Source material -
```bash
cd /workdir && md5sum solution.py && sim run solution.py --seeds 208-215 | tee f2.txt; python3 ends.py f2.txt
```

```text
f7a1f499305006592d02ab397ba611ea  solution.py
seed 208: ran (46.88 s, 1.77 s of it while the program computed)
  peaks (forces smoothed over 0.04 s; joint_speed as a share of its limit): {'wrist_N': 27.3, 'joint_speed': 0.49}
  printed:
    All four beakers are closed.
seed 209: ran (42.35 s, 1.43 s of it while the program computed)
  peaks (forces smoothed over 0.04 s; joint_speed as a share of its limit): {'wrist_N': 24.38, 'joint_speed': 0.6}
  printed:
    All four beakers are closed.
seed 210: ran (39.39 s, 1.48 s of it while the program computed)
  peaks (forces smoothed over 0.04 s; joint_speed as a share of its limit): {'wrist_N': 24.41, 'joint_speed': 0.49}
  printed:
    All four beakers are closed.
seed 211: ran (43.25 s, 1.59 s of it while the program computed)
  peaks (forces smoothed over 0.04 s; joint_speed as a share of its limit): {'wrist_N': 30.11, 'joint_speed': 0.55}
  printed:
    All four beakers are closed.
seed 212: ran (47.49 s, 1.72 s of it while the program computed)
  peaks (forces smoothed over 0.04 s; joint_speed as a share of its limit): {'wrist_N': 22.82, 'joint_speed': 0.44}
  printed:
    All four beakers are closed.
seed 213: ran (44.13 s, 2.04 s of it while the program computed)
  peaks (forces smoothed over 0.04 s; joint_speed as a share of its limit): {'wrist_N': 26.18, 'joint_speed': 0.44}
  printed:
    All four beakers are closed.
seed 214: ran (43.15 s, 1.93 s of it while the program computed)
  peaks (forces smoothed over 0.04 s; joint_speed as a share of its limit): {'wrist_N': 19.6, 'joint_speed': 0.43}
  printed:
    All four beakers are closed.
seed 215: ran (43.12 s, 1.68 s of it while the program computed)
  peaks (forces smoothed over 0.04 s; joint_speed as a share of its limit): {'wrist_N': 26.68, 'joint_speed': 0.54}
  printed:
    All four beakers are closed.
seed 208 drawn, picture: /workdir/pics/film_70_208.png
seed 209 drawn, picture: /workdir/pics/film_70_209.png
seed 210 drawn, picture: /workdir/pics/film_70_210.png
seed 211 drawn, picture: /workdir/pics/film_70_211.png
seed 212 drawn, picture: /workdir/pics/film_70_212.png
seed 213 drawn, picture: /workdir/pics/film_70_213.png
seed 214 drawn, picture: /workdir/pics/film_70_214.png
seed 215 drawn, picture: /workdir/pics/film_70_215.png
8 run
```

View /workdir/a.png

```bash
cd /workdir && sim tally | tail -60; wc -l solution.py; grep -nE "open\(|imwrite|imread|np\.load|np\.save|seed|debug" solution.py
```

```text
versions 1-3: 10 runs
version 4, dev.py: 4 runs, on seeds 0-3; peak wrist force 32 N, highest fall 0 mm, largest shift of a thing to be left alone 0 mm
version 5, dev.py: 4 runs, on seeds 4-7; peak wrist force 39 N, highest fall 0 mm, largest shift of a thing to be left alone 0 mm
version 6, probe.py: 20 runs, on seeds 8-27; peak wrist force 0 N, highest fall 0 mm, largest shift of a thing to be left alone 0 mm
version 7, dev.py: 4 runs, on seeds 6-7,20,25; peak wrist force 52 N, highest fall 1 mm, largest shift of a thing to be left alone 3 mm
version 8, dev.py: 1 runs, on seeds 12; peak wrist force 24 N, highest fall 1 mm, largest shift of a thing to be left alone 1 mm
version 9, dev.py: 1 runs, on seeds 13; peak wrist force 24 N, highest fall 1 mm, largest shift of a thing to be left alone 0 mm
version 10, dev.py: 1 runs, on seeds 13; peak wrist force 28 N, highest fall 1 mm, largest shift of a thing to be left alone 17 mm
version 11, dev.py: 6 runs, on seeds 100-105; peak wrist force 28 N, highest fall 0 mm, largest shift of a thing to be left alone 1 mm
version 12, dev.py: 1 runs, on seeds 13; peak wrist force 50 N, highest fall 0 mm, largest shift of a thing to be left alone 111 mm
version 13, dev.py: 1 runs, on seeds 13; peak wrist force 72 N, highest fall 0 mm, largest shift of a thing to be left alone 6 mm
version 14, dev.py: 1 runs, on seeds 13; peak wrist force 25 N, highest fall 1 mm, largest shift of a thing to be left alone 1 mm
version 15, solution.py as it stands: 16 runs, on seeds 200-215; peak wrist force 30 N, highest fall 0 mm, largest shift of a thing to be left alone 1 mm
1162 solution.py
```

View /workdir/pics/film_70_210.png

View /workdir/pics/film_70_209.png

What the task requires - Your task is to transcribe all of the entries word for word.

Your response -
```bash
cd /workdir && md5sum solution.py && sim run solution.py --seeds 208-215 | tee f2.txt; python3 ends.py f2.txt
```

```text
f7a1f499305006592d02ab397ba611ea  solution.py
seed 208: ran (46.88 s, 1.77 s of it while the program computed)
  peaks (forces smoothed over 0.04 s; joint_speed as a share of its limit): {'wrist_N': 27.3, 'joint_speed': 0.49}
  printed:
    All four beakers are closed.
seed 209: ran (42.35 s, 1.43 s of it while the program computed)
  peaks (forces smoothed over 0.04 s; joint_speed as a share of its limit): {'wrist_N': 24.38, 'joint_speed': 0.6}
  printed:
    All four beakers are closed.
seed 210: ran (39.39 s, 1.48 s of it while the program computed)
  peaks (forces smoothed over 0.04 s; joint_speed as a share of its limit): {'wrist_N': 24.41, 'joint_speed': 0.49}
  printed:
    All four beakers are closed.
seed 211: ran (43.25 s, 1.59 s of it while the program computed)
  peaks (forces smoothed over 0.04 s; joint_speed as a share of its limit): {'wrist_N': 30.11, 'joint_speed': 0.55}
  printed:
    All four beakers are closed.
seed 212: ran (47.49 s, 1.72 s of it while the program computed)
  peaks (forces smoothed over 0.04 s; joint_speed as a share of its limit): {'wrist_N': 22.82, 'joint_speed': 0.44}
  printed:
    All four beakers are closed.
seed 213: ran (44.13 s, 2.04 s of it while the program computed)
  peaks (forces smoothed over 0.04 s; joint_speed as a share of its limit): {'wrist_N': 26.18, 'joint_speed': 0.44}
  printed:
    All four beakers are closed.
seed 214: ran (43.15 s, 1.93 s of it while the program computed)
  peaks (forces smoothed over 0.04 s; joint_speed as a share of its limit): {'wrist_N': 19.6, 'joint_speed': 0.43}
  printed:
    All four beakers are closed.
seed 215: ran (43.12 s, 1.68 s of it while the program computed)
  peaks (forces smoothed over 0.04 s; joint_speed as a share of its limit): {'wrist_N': 26.68, 'joint_speed': 0.54}
  printed:
    All four beakers are closed.
seed 208 drawn, picture: /workdir/pics/film_70_208.png
seed 209 drawn, picture: /workdir/pics/film_70_209.png
seed 210 drawn, picture: /workdir/pics/film_70_210.png
seed 211 drawn, picture: /workdir/pics/film_70_211.png
seed 212 drawn, picture: /workdir/pics/film_70_212.png
seed 213 drawn, picture: /workdir/pics/film_70_213.png
seed 214 drawn, picture: /workdir/pics/film_70_214.png
seed 215 drawn, picture: /workdir/pics/film_70_215.png
8 run
```

View /workdir/a.png

```bash
cd /workdir && sim tally | tail -60; wc -l solution.py; grep -nE "open\(|imwrite|imread|np\.load|np\.save|seed|debug" solution.py
```

```text
versions 1-3: 10 runs
version 4, dev.py: 4 runs, on seeds 0-3; peak wrist force 32 N, highest fall 0 mm, largest shift of a thing to be left alone 0 mm
version 5, dev.py: 4 runs, on seeds 4-7; peak wrist force 39 N, highest fall 0 mm, largest shift of a thing to be left alone 0 mm
version 6, probe.py: 20 runs, on seeds 8-27; peak wrist force 0 N, highest fall 0 mm, largest shift of a thing to be left alone 0 mm
version 7, dev.py: 4 runs, on seeds 6-7,20,25; peak wrist force 52 N, highest fall 1 mm, largest shift of a thing to be left alone 3 mm
version 8, dev.py: 1 runs, on seeds 12; peak wrist force 24 N, highest fall 1 mm, largest shift of a thing to be left alone 1 mm
version 9, dev.py: 1 runs, on seeds 13; peak wrist force 24 N, highest fall 1 mm, largest shift of a thing to be left alone 0 mm
version 10, dev.py: 1 runs, on seeds 13; peak wrist force 28 N, highest fall 1 mm, largest shift of a thing to be left alone 17 mm
version 11, dev.py: 6 runs, on seeds 100-105; peak wrist force 28 N, highest fall 0 mm, largest shift of a thing to be left alone 1 mm
version 12, dev.py: 1 runs, on seeds 13; peak wrist force 50 N, highest fall 0 mm, largest shift of a thing to be left alone 111 mm
version 13, dev.py: 1 runs, on seeds 13; peak wrist force 72 N, highest fall 0 mm, largest shift of a thing to be left alone 6 mm
version 14, dev.py: 1 runs, on seeds 13; peak wrist force 25 N, highest fall 1 mm, largest shift of a thing to be left alone 1 mm
version 15, solution.py as it stands: 16 runs, on seeds 200-215; peak wrist force 30 N, highest fall 0 mm, largest shift of a thing to be left alone 1 mm
1162 solution.py
```

View /workdir/pics/film_70_210.png

View /workdir/pics/film_70_209.png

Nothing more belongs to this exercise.